= Mariane Paviasen =

Greenlandic politician (born 1964/1965)

Mariane Paviasen (born ) is a Greenlandic politician. She was elected to the Inatsisartut, the parliament of Greenland, during the 2021 general election. She is a member of the Inuit Ataqatigiit party and a vocal opponent to uranium mining.

== Early life and career ==
Mariane Paviasen was born in either 1964 or 1965.
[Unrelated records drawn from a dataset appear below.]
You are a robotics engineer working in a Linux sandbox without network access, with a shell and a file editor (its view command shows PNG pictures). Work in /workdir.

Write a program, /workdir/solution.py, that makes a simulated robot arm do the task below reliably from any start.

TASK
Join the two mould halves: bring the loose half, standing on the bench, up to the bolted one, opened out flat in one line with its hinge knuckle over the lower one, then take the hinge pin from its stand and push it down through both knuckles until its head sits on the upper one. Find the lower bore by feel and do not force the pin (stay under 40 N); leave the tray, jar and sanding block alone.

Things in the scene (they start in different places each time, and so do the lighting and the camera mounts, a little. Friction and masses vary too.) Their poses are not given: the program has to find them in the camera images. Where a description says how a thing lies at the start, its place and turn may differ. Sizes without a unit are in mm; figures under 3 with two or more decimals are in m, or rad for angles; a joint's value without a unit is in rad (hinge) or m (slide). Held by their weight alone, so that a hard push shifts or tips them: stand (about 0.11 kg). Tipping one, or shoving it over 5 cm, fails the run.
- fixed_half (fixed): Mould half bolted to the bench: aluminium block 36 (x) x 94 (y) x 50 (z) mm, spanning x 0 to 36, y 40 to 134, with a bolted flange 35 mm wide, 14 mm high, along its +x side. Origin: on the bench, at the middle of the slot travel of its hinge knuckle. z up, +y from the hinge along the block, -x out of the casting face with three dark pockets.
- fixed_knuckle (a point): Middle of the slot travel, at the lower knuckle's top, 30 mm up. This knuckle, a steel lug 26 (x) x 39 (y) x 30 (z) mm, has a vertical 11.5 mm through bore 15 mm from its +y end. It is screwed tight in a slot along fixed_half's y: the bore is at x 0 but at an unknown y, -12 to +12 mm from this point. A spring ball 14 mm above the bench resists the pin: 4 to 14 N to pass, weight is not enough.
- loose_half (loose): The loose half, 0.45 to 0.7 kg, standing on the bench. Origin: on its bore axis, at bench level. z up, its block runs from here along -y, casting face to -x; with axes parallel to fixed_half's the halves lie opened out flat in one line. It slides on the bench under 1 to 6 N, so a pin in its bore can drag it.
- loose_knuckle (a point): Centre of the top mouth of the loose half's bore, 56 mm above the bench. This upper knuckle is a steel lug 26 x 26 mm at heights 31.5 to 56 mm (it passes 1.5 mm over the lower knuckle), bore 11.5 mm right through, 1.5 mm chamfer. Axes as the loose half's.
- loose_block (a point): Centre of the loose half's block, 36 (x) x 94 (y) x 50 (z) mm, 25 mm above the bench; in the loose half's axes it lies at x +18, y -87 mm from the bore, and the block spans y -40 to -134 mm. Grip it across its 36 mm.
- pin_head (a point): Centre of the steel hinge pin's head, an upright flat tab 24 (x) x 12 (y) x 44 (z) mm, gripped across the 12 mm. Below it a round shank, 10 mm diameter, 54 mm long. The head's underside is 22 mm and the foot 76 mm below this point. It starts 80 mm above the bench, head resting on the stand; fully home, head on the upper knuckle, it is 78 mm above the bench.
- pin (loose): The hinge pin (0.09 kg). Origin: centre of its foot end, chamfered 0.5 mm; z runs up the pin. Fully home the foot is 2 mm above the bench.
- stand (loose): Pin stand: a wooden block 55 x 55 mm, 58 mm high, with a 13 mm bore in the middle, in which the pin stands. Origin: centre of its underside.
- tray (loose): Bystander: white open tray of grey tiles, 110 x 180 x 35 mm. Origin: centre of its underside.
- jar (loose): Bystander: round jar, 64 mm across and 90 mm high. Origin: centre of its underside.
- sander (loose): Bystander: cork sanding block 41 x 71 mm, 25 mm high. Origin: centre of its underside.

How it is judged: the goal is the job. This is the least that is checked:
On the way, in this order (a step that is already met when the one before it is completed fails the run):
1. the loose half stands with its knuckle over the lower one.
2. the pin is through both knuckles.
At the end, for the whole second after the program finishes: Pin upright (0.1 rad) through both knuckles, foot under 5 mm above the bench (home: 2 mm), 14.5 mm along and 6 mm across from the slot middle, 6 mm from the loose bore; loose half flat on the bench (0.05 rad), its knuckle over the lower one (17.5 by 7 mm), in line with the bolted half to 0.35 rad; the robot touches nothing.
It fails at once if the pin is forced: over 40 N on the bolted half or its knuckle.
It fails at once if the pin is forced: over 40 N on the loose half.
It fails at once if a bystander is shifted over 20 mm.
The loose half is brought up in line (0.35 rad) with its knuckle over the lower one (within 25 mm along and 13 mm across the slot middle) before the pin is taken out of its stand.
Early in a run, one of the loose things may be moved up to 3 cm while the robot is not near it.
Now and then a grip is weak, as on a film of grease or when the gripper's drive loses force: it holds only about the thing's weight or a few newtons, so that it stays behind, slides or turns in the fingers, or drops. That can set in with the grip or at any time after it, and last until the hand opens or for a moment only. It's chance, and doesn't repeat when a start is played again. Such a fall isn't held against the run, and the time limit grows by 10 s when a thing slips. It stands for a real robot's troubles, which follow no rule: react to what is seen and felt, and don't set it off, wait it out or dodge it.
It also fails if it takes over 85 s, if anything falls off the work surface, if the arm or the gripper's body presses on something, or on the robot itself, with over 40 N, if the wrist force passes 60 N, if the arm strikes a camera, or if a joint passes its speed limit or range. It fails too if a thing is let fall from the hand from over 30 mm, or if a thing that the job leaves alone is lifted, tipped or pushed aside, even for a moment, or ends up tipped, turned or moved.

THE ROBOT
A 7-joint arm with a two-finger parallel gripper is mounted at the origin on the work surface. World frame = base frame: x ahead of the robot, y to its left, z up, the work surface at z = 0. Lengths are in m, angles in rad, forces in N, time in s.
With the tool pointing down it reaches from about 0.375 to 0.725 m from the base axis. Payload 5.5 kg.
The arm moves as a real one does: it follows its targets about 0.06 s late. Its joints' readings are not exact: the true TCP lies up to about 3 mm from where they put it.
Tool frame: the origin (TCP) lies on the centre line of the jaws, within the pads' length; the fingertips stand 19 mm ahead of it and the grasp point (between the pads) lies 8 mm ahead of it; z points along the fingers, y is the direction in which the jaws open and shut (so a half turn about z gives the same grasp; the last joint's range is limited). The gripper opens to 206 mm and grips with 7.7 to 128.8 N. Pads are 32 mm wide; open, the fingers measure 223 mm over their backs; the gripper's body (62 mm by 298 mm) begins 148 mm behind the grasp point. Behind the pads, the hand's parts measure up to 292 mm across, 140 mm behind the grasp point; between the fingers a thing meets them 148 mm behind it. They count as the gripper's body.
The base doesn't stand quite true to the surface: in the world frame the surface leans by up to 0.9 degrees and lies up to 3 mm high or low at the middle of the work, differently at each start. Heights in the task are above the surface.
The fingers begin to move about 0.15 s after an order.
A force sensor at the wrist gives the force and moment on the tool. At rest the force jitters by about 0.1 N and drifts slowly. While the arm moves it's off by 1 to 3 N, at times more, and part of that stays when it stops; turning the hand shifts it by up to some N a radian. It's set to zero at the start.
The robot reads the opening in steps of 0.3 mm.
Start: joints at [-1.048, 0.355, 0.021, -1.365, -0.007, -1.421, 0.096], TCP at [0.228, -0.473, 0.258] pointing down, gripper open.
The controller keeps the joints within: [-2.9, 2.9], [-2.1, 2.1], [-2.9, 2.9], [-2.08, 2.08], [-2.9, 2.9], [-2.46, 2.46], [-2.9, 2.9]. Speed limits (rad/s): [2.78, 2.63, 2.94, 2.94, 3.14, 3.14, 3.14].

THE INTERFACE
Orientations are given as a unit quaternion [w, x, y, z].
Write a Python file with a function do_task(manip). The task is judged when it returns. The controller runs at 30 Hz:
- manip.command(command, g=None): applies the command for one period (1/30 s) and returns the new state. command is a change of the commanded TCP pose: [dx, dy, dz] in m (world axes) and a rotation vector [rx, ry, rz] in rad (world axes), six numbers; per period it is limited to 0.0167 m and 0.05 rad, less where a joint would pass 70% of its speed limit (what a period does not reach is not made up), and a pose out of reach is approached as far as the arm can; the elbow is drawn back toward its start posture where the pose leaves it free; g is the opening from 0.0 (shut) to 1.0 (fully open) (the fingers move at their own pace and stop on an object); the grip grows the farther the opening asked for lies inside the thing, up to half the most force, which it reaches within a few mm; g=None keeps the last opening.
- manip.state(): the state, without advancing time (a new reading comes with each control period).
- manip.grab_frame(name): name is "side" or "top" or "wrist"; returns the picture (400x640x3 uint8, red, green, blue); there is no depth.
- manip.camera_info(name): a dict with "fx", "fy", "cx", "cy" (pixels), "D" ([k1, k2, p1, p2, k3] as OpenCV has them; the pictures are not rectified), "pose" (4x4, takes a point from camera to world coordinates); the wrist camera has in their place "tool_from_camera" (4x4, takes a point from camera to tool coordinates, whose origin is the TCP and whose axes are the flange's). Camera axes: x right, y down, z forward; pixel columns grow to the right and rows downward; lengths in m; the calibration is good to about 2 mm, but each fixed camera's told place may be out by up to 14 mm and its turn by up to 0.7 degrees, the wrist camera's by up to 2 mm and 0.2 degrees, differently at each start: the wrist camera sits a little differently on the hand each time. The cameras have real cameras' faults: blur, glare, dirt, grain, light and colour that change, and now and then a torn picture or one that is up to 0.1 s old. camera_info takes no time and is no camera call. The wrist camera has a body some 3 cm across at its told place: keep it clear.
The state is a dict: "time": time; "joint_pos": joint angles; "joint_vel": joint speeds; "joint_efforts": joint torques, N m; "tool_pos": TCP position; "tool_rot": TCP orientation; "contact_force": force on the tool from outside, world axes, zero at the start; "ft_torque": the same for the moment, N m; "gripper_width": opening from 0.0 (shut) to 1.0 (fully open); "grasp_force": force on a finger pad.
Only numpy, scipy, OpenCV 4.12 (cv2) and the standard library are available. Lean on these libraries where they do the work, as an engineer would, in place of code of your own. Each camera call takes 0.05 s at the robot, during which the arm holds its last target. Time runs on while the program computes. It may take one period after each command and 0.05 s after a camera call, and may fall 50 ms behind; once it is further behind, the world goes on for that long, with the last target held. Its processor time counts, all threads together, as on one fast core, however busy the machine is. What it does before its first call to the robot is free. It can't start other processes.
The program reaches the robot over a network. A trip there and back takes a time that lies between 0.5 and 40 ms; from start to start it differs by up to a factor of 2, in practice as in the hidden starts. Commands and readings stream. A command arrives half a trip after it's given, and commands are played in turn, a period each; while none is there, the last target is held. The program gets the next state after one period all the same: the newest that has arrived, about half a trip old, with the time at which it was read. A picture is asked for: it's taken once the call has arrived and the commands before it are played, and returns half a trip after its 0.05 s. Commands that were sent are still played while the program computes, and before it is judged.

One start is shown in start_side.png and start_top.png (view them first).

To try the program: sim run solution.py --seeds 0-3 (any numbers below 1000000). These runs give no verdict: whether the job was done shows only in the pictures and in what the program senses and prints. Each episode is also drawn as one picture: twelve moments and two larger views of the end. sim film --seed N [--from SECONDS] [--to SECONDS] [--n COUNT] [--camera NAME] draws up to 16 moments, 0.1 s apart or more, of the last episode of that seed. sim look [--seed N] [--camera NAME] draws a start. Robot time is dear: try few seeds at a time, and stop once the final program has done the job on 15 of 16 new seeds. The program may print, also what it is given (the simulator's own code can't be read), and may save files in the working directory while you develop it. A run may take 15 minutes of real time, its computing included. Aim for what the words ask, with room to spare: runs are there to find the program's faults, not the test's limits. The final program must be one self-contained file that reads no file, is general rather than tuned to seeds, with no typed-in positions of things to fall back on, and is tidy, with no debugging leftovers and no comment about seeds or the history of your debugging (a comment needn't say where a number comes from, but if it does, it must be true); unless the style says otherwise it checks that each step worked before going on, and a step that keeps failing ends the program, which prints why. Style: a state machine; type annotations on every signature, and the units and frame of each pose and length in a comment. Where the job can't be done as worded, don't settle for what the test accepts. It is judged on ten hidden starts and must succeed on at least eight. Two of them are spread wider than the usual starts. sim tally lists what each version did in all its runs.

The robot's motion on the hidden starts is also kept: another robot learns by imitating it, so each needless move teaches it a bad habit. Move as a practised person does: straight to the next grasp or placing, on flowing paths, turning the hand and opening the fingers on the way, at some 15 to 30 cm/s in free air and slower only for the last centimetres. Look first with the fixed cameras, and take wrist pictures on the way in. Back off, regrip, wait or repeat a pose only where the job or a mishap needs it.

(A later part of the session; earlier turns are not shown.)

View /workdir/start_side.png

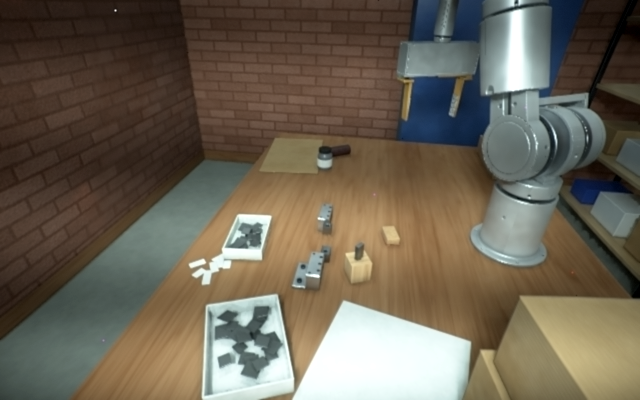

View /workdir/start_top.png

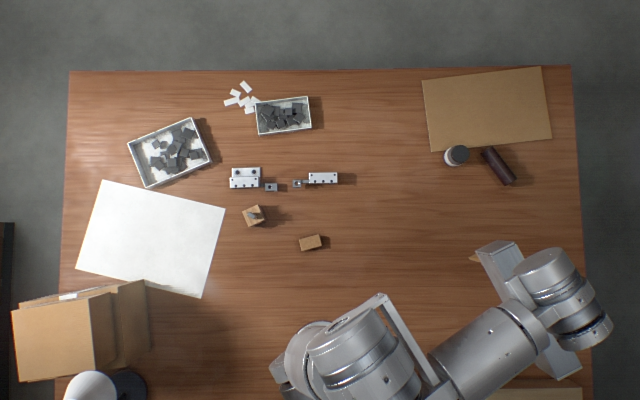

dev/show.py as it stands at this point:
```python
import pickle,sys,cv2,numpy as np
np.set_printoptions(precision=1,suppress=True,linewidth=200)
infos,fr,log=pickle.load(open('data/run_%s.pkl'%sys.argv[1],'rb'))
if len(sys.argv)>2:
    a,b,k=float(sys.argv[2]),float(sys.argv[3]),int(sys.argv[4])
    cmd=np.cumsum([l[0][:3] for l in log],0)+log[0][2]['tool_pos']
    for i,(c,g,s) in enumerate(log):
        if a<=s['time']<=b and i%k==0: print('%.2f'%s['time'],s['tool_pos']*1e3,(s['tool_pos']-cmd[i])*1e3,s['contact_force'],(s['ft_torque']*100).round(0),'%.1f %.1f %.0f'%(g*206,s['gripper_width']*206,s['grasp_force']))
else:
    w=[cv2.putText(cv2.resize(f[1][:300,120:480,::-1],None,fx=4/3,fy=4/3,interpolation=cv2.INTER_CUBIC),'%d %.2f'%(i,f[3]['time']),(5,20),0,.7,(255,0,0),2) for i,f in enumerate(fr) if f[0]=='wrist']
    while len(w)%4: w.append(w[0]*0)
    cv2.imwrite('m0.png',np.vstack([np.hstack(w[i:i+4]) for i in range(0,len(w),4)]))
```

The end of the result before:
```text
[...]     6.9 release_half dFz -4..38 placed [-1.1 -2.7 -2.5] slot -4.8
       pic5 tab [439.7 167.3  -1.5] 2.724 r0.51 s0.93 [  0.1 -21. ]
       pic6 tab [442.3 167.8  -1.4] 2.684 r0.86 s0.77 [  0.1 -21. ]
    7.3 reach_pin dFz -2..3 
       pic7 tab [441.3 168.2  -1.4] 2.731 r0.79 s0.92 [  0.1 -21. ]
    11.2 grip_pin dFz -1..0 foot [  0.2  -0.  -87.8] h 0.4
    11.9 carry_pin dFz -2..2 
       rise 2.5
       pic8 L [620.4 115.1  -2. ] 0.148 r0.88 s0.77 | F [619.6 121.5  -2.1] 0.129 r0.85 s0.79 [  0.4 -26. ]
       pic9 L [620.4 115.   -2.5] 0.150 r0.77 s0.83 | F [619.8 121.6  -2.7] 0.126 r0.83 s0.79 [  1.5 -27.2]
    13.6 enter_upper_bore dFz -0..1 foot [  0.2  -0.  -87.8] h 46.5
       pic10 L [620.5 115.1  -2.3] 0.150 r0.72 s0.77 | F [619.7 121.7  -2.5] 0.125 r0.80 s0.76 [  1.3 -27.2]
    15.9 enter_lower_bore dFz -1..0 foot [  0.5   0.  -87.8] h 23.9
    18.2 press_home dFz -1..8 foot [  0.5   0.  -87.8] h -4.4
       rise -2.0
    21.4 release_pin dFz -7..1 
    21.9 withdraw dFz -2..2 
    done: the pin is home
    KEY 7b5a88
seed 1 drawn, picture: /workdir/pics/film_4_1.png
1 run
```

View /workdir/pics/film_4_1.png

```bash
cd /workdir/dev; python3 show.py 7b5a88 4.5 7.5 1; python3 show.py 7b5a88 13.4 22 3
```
She is a staunch critic of uranium mining. She was concerned about plans to operate an open-pit mine in Narsaq, which would have exposed residents to uranium. In 2013, she formed the Urani? Naamik (Greenlandic for "Uranium? No") movement in response. She publicly raised her concerns about uranium mining with Erik Jensen, the minister for mineral resources, in a 2019 town hall meeting. Prior to her election in the Greenlandic parliament, she worked for a helicopter company at Narsaq.

== Political career ==
Paviasen was elected to the Inatsisartut for the Inuit Ataqatigiit party in April 2021. She and Urani? Naamik challenged the lobbying efforts of mining groups, and the Greenlandic public favored her party as a result. The agricultural industry was one of the most impassioned supporters of her group, since they believed their meat products would no longer be purchased due to concerns over radioactivity. She said Greenland risks "being left with a country that cannot be used for anything" unless action is taken to preserve the natural environment.

She became the minister for housing and infrastructure in November 2021. As minister, she said that in response to new airport in Qaqortoq that may have an impact on one in Narsarsuaq, a working group should investigate.